Alexis leads McKinsey’s Bay Area office and our financial technology work in North America.
She serves financial services and technology companies as they seek to align their organizations for growth and productivity and has led high-profile efforts to drive change at scale, including enhancing customer experience journeys, innovating products and services, and redesigning operating models for agility.
Examples of her work include:
- helping a leading North American financial institution on architecting a large-scale performance-improvement initiative to enhance the end-to-end customer experience
- advising on a sales and marketing transformation for a global technology company to accelerate implementation of a new go-to-market strategy across a 10,000-person sales force
- helping to design an 18-month field-and-forum capability-building program for the senior-executive team of a leading financial institution to enhance decision making in support of a multiyear performance improvement effort
- enhancing operational risk effectiveness for a leading bank, addressing organizational responsibilities, decision rights, process improvement, risk culture, and regulatory relations
- leading a cost and productivity enhancement initiative to capture substantial back-office savings, including identifying leadership and frontline behavioral shifts required to support improved efficiency and effectiveness
Passionate about leadership development, Alexis contributes heavily to efforts that accelerate career growth for executives.

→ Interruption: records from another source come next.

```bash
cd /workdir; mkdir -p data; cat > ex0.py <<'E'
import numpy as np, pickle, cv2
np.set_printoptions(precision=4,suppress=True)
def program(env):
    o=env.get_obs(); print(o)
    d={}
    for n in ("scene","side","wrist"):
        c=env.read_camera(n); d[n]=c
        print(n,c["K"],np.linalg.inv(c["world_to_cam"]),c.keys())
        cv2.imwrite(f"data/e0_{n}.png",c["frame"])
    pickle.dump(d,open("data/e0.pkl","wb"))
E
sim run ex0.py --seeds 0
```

She is the co-founding author of McKinsey & Company’s annual report “Women in the Workplace” – this groundbreaking research is the benchmark for progress for women in corporate America and used by many organizations across the globe. She also serves as faculty at McKinsey’s Executive Transitions Master Class and Change Leaders Forum and is a regular speaker on financial innovation, change management, and top team effectiveness.
Before joining McKinsey, Alexis earned an MBA from Stanford University’s Graduate School of Business, where she was an Arjay Miller Scholar.